If I had to choose one of the above, it would always be service. Why? You could be the best technical and artistic photographer or illustrator in the world, but if you were rude, bad with deadlines, or were unresponsive to your client, they would most likely find an adequate substitute to replace you on the next shoot.

Of course, there may be the odd occasion when a less experienced photographer shoots so poorly that a client has to have another photographer reshoot the job. My post assumes that you are professional and proficient enough with your skills.

What is Service?

Let’s define “service” for the sake of this post. To me, service is the chain of events leading to a client’s overall impression of you. And like marketing, service is an ongoing effort.

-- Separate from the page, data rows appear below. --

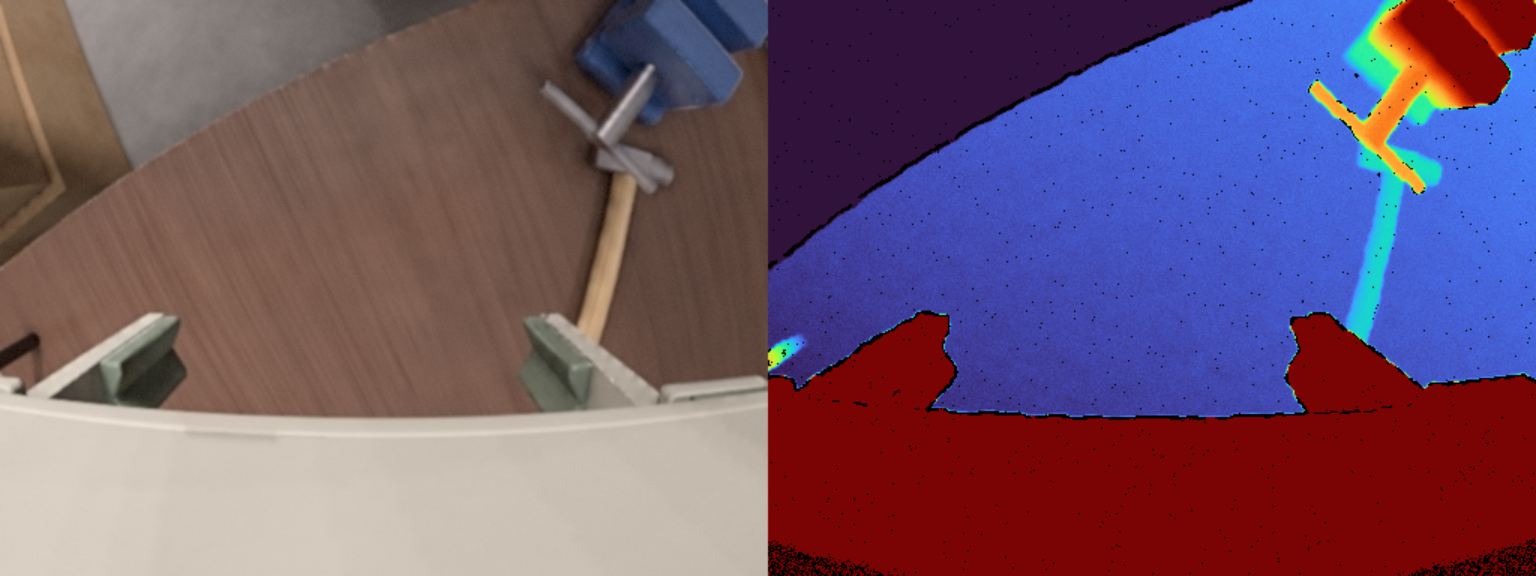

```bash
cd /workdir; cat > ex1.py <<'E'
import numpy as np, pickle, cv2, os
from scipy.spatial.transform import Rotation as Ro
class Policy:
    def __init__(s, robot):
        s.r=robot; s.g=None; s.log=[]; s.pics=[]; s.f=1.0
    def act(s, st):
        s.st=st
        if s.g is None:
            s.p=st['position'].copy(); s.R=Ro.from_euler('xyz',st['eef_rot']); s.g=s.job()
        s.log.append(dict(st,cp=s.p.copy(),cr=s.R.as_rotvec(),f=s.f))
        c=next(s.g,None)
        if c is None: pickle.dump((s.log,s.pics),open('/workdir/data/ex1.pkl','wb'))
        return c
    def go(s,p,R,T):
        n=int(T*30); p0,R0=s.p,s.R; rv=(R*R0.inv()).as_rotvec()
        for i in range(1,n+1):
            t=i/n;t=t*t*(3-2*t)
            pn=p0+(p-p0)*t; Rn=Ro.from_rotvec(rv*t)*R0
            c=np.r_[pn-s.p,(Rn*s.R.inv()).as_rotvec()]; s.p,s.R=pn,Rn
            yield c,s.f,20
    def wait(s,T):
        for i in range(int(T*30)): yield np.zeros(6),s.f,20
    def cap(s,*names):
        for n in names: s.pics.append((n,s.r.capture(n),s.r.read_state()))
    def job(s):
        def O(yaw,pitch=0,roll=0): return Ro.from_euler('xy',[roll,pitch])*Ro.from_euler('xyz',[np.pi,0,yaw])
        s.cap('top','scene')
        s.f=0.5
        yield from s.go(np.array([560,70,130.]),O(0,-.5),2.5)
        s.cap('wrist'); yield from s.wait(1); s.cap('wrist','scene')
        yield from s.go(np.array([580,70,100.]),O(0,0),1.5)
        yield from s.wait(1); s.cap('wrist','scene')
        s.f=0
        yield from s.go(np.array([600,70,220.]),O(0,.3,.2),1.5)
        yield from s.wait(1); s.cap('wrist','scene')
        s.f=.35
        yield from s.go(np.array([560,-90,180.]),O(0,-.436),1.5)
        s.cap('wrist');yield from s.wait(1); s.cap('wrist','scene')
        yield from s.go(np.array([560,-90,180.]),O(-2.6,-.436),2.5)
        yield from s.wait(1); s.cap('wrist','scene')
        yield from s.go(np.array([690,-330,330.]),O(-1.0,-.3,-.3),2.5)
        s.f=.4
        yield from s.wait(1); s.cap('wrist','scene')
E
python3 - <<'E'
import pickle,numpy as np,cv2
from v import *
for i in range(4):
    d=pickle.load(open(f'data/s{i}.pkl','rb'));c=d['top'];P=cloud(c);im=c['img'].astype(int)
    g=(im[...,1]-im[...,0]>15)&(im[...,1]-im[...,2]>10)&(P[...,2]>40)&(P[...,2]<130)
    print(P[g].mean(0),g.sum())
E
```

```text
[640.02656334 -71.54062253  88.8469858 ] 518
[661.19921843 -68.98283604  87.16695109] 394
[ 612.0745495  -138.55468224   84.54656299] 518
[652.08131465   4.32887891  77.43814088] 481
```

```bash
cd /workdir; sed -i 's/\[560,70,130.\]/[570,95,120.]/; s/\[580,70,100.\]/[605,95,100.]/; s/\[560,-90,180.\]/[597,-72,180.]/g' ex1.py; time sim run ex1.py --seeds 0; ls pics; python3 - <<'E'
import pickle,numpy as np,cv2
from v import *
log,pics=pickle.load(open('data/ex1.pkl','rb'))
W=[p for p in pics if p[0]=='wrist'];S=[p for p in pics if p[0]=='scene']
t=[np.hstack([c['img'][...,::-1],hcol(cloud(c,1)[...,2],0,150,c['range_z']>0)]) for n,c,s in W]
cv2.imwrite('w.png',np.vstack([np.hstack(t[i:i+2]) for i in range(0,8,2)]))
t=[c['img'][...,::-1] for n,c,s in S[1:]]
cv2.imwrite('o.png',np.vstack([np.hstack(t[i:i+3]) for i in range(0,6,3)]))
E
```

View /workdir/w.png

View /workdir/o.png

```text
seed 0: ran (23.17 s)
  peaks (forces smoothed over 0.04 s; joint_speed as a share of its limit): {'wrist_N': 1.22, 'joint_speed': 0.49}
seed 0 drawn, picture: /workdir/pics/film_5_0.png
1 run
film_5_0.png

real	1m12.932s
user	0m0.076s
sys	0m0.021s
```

Ever wonder why some of your illustrator or photographer colleagues, who may not be as accomplished an artist as you, are always getting more jobs? It’s most likely because they’re providing better service and possibly marketing themselves better – but that’s another discussion.

On the campaigns he works on, the photographers being considered all are qualified to shoot it, so it comes down to personality as the deciding factor.”

APhotoEditor.com‘s Rob Haggart, referring to Mike Kohlbecker, associate creative director at Crispin Porter Bogusky, Los Angeles.

My Tips for Superior Service

This is in no way a comprehensive list, but if followed, it should give you an edge over your less-refined competitors.

  1. People like doing things with their friends. Wouldn’t you rather be shooting for your best friend too, if given a choice? If you can create friendships, or at least approach projects and relationships in a friendly manner, people will want to work with you more often. Another way of stating that: be enthusiastic!
  2. Respond promptly to phone calls and emails.
  3. Show up on time for shoots.
  4. Deliver initial and high-res files as quickly as is reasonable.
  5. If there’s a dispute over a contract, invoice, or anything at all, try not to take it personally and try to consider things from your client’s perspective. Note: that’s not the same as being a pushover.
  6. If you can’t give a full reply to an email or a phone call, at least reply promptly to let someone know that you received the message and will get back to them ASAP. State a timeframe if possible, and perhaps mention if you’re on a shoot.
  7. On creative calls and projects requiring sophisticated concepts, try to step back and look at the project as a potentially satisfying opportunity or challenge. Offer ideas beyond what is expected, as long as you’re not stepping on your client’s toes.
  8. When conflicts arise, don’t assume that the client doesn’t know what they’re talking about. It will keep you open to the possibility that they are correct, or at least frame the dispute in a less-confrontational manner and provide a helpful resolution.
  9. Be polite. I have a 2-year-old boy, and everything we discuss is about please, thank you, and you’re welcome. Common niceties can go a long way, and good energy never hurt anyone. My intent here is not to turn you into a “goody-two-shoes” either. I’m just pointing out that politeness and positive energy can also affect your bottom line.
  10. Send thank-you notes, emails, and promos – and send them often. Show your gratitude for your client’s continued support and remind them that you’re still interested.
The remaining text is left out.